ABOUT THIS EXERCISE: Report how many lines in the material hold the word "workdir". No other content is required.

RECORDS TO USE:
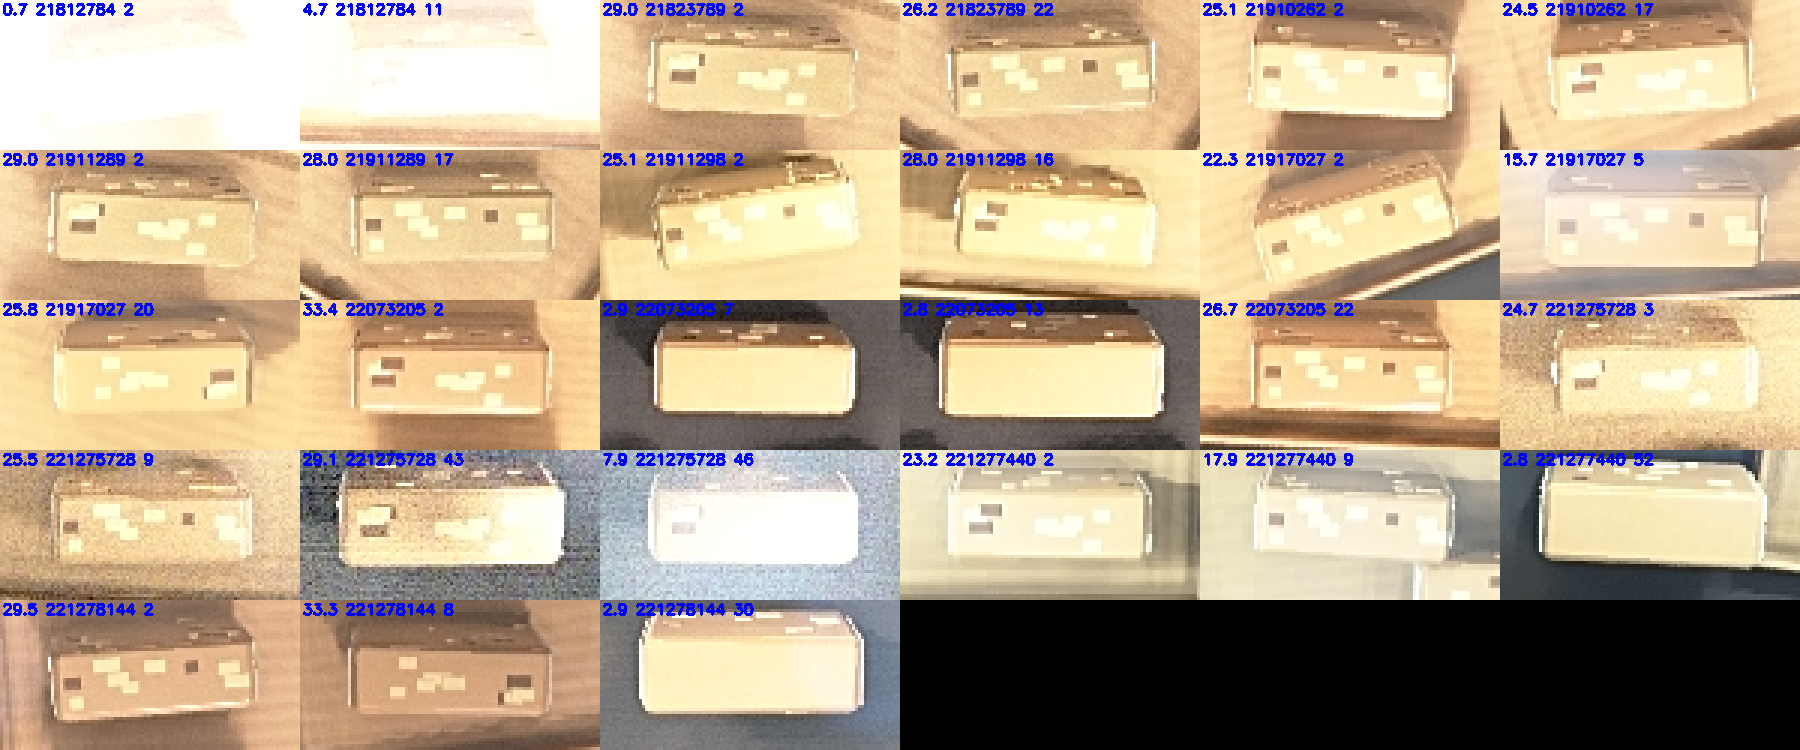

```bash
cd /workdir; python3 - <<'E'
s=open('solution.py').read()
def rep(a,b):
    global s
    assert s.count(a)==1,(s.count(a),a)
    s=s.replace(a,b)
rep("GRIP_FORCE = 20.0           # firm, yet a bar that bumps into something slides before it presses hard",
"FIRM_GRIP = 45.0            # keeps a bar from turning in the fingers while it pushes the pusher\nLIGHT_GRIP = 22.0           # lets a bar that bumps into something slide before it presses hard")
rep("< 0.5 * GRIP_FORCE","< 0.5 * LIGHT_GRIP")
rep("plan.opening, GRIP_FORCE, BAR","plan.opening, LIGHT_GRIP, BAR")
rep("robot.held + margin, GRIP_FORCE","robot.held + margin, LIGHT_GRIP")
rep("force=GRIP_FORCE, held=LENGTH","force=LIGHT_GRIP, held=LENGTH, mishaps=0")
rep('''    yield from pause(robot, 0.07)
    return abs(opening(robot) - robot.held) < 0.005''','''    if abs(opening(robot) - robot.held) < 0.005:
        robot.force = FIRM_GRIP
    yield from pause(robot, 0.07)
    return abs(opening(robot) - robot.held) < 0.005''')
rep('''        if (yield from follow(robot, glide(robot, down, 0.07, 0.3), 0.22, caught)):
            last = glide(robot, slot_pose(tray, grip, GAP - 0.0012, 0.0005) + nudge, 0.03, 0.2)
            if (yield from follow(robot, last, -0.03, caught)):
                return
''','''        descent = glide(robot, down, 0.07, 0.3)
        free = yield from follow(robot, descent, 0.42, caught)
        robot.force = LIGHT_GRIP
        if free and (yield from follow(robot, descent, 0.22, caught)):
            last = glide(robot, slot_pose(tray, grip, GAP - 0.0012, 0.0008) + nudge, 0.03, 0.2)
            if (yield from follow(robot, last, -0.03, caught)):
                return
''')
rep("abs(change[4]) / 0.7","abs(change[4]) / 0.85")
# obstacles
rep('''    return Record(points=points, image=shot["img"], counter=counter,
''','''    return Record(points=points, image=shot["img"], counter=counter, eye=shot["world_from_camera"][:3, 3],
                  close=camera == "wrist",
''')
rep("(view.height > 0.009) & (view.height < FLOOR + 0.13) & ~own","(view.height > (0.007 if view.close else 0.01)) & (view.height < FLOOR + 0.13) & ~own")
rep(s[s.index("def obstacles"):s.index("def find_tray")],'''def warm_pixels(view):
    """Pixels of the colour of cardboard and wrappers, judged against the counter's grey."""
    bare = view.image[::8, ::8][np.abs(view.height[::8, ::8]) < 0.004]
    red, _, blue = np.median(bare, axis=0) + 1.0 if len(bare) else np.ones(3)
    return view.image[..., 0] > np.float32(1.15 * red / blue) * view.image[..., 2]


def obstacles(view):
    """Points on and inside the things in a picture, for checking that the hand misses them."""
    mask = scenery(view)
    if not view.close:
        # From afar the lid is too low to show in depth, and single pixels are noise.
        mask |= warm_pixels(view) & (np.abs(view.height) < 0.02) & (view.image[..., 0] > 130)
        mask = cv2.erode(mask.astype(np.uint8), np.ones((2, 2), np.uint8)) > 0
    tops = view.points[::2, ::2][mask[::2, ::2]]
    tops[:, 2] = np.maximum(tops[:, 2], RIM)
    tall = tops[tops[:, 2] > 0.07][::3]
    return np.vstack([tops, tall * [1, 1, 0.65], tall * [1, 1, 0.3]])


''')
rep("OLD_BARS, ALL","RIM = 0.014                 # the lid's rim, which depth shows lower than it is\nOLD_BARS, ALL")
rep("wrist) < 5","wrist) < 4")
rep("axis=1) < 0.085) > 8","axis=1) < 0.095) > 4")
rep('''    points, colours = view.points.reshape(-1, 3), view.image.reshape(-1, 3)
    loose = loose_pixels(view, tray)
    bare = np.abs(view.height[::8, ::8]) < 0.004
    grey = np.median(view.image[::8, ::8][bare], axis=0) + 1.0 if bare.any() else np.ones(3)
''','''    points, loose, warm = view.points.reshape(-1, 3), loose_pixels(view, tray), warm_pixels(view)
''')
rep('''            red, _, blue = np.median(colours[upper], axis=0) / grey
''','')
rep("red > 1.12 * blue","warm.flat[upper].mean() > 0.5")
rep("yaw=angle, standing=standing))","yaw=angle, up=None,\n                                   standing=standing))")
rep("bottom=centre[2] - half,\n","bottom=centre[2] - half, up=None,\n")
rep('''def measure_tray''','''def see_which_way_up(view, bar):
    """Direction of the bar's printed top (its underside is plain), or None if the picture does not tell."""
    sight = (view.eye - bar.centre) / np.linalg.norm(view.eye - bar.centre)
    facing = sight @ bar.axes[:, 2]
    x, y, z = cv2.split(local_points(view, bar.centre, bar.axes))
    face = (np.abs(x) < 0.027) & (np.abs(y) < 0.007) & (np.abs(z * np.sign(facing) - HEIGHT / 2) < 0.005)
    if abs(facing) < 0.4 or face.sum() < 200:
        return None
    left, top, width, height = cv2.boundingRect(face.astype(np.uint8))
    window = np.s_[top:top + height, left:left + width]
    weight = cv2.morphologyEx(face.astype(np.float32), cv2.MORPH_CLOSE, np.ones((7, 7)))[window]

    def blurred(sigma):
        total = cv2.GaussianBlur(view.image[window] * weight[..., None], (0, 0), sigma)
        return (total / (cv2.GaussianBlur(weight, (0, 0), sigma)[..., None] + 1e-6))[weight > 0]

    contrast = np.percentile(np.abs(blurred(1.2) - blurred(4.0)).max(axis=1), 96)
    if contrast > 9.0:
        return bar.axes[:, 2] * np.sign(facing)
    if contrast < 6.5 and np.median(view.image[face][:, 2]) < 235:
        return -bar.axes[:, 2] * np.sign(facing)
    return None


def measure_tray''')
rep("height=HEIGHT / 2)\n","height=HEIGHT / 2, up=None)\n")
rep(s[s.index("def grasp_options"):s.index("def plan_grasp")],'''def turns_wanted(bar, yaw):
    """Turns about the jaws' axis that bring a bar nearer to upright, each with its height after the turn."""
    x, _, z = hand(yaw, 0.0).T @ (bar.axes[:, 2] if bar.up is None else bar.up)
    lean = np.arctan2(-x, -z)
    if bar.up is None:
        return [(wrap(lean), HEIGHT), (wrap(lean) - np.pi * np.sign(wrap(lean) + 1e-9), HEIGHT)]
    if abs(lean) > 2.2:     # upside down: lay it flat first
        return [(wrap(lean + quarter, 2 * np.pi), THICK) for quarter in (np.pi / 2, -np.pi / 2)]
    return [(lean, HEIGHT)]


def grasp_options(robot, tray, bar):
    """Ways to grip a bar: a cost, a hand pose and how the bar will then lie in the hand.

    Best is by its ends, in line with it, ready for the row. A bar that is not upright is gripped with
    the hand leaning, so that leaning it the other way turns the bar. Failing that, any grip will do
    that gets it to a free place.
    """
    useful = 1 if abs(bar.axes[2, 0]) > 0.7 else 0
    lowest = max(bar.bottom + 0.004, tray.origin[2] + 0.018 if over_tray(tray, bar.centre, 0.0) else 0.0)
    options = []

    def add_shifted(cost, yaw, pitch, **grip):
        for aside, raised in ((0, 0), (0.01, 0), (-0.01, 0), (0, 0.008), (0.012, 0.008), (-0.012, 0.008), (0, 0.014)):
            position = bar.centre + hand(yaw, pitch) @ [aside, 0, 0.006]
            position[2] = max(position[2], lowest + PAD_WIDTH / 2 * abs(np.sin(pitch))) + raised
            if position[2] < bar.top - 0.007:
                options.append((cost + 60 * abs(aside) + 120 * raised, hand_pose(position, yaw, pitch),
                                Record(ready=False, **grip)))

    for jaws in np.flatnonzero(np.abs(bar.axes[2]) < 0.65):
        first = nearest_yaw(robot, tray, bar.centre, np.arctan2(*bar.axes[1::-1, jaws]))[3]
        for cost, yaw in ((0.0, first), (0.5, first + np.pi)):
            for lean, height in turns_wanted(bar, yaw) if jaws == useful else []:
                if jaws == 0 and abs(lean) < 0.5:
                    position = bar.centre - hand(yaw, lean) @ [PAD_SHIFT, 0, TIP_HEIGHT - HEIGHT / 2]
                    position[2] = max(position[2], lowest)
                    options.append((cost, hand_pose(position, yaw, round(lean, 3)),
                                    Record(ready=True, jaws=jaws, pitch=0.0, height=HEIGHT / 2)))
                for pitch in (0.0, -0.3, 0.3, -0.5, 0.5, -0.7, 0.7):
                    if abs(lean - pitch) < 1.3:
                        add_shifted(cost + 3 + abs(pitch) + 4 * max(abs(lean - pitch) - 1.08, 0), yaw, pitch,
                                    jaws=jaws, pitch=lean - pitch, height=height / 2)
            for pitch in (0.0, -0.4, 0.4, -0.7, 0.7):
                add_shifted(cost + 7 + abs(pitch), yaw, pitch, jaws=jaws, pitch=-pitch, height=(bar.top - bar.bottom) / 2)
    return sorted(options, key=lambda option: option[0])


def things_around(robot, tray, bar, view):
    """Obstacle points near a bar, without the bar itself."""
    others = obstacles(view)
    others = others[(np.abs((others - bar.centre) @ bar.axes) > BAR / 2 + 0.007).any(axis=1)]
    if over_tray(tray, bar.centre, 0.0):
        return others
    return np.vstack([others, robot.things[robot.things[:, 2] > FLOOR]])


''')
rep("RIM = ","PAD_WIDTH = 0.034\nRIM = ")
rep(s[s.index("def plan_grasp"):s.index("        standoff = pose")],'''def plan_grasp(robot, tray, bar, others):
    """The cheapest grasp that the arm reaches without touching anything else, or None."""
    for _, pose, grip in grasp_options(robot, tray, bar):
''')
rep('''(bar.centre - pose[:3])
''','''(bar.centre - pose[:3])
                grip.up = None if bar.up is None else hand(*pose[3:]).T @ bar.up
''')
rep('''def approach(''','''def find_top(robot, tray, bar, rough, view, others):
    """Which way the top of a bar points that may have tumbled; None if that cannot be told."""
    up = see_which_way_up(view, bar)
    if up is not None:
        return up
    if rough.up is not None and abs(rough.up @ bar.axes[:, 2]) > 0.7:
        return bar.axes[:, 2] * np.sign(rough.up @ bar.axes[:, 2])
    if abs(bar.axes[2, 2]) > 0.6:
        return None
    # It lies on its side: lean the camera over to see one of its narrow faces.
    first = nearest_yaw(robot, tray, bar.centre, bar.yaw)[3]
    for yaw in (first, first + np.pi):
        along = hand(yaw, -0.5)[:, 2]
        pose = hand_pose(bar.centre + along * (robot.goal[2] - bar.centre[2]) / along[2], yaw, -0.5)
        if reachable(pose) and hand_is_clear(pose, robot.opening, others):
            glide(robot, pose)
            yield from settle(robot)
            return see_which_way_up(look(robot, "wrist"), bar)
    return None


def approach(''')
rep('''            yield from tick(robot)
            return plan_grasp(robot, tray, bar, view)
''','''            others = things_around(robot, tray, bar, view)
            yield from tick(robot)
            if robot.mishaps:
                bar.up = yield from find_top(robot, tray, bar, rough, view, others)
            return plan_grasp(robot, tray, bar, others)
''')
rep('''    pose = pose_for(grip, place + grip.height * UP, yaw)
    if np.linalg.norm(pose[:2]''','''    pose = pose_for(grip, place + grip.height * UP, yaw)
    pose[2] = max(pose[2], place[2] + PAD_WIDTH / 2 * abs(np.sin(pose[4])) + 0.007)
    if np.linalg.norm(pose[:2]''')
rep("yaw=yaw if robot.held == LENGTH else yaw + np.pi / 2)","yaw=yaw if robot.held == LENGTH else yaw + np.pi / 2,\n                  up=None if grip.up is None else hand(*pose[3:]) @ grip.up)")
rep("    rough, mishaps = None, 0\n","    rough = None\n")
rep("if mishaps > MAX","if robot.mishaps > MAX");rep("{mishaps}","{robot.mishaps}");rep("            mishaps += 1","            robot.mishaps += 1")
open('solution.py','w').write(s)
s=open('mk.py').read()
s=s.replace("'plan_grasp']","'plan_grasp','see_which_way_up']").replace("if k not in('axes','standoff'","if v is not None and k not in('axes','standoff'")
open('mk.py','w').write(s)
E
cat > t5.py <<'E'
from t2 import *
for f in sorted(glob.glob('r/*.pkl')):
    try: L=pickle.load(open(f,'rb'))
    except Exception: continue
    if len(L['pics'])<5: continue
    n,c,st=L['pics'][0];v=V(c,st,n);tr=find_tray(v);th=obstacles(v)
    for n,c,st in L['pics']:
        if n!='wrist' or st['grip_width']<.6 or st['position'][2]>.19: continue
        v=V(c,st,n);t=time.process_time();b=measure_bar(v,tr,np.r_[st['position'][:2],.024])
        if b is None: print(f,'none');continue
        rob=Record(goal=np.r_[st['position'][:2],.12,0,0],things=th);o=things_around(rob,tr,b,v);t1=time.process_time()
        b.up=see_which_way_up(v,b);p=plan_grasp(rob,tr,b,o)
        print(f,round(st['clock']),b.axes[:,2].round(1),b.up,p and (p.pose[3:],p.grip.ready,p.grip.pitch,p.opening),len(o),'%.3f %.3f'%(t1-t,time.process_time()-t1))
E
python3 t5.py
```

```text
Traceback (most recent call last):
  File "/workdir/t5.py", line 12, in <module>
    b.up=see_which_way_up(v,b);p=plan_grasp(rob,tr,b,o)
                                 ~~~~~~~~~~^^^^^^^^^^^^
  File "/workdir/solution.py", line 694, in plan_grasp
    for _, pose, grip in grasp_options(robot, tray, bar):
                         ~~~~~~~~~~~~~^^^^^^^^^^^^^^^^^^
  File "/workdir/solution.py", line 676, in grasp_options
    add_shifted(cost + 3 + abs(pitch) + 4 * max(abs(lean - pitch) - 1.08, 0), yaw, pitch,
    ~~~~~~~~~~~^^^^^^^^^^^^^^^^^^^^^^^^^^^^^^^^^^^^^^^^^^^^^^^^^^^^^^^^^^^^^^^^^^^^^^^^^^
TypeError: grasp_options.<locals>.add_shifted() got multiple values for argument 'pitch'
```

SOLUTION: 4